Opinion

HUDSON | Blame our underfunded highways on want of money, not waste

Author: Miller Hudson - October 9, 2018 - Updated: October 8, 2018

HudsonOpEdMug-e1519631443851-1280x1280.jpg
Miller Hudson

It has been apparent for more than a decade that Colorado needs to spend more money on its roads. If you have had the occasion to travel across our borders recently, it is apparent that even blood red states like Utah, Nebraska, Kansas and Wyoming have figured out how to finance this central responsibility of government. For the past half dozen years each new Legislature has identified transportation funding as its bi-partisan, number one priority without significant result. On this November’s ballot voters have an opportunity to choose between a pair of citizen initiatives that embrace the competing theories regarding this challenge that have consistently defeated resolution by our legislators.

If a camel is a horse designed by committee, then proposition 110 is a funding solution crafted by a very large committee. There is something embedded in it for nearly everyone to both like and detest. The sponsors, including the Denver Chamber of Commerce and the Colorado Contractors Association, have been joined by a statewide list of supporters as long as your arm. This alliance of convenience is premised on assuring that everyone is provided a piece of the action. Towns and counties will receive roughly 40 percent of the booty for pet projects and a share is set aside, as well, for transit options. The underlying theory is that this broad-based coalition can browbeat enough supporters into returning ballots to overcome decades of policy inertia.

The 0.62-cent sales tax proposed as a funding mechanism in 110 would fund $6 billion in bonding and a total of nearly $10 billion in spending over the next 20 years. The sales tax is not rooted in a philosophical framework about who should pay or how to achieve fiscal equity for Colorado taxpayers. In fact, it abandons nearly a century of “user pay” underwriting for transportation costs in favor of a tax that pollsters believe is the most palatable to voters. Both candidates for governor have said they oppose 110, but for differing reasons. Democrat Jared Polis is troubled by the regressive nature of the sales tax as a funding mechanism and Republican Walker Stapleton indicates he suspects there is plenty of money in the general fund to address the state’s transportation needs (although why this hidden pot of money has remained undetected by the Joint Budget Committee goes unexplained).
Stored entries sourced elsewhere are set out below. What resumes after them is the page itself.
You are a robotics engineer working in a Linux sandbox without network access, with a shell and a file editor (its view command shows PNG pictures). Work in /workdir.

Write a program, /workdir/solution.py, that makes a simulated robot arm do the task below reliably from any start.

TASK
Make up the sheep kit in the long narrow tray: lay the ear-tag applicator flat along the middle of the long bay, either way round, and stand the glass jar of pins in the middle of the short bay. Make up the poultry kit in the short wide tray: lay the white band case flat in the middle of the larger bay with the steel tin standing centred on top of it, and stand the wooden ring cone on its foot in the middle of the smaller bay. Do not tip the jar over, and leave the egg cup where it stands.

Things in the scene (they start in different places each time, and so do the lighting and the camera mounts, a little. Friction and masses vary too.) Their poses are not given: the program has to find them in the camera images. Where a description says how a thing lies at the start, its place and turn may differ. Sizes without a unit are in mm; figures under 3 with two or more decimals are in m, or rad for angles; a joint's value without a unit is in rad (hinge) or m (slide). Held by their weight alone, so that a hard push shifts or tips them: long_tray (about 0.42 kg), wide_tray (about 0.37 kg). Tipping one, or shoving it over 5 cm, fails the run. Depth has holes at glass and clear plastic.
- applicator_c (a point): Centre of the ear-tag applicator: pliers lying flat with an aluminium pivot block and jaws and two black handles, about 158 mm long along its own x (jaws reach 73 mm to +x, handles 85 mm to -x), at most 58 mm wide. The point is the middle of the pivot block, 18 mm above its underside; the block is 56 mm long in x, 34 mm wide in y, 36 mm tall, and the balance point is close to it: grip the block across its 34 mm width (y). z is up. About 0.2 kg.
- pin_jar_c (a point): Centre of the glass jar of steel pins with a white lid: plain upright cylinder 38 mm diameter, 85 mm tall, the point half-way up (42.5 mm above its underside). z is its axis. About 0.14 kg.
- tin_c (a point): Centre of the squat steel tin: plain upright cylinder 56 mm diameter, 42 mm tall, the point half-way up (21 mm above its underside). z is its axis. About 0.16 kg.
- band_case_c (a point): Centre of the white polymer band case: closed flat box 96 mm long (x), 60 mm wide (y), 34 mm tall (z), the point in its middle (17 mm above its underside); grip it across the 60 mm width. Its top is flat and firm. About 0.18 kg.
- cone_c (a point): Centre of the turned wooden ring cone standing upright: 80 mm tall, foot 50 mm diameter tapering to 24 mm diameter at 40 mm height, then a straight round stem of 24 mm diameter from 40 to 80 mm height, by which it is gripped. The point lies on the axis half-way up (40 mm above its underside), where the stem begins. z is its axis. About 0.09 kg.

Which brings us to Jon Caldara’s proposition 109 that directs legislators to make 20 annual payments for the purpose of amortizing $3.5 billion in highway bonds without a tax increase. These bonds would finance a list of specific road projects. If this “Fix our damn roads” initiative prevails, voters will toss a grenade into the ranks of the lobbying corps at the Capitol. Caldara is banking on a public perception there is sufficient “waste, fraud and abuse” in the state budget to readily finance his proposed bonds. This is not necessarily a bad bet. A recent nationwide poll found 65 percent of Americans believe a significant share of their taxes are wasted. In Colorado, this portion is probably a tick or two higher.

The truth is that as soon as our economy experiences its next downturn, bond payments will have to be funded ahead of everything else supported from the general fund. We can predict who the losers will be on the basis of recent spending priorities — K-12 and higher education. The knife fights that will ensue won’t be pretty as programs shiv each other in an effort to retain their piece of the budget. The notion that both Republican and Democratic legislators have consciously ducked their transportation responsibilities in deference to wasteful expenditures is preposterous.  On the positive side, and surely an unanticipated consequence, could be a legislative referral to voters for a partial TABOR repeal in 2019.

It turns out the camel evolved as a substitute for the horse in desert climates. Proposition 110 is a similarly ugly compromise. Its proponents would like us to believe Colorado tourists will help contribute to financing our roads. The sales taxes they pay during the few days they visit Colorado can’t possibly provide more than a single digit assist. Yet, if we’ve learned anything it is that further delay only seems to contribute to further delay. If you’re fed up with congestion on our highways, it may be wise to hold your nose and vote YES on 110.  You are even likely to see improvements in your neighborhood. Our transportation funding challenge hasn’t been one of incompetence or venality; it’s been a matter of dollars.

Unless policy cage matches amuse you, a NO vote on 109 seems advisable. Placing revenue and spending rules in Colorado’s constitution is premised on the theory that our economy will remain the same over time. That has proven dumb. Using the ballot box to tell legislators how to spend the dollars they manage for us is even dumber.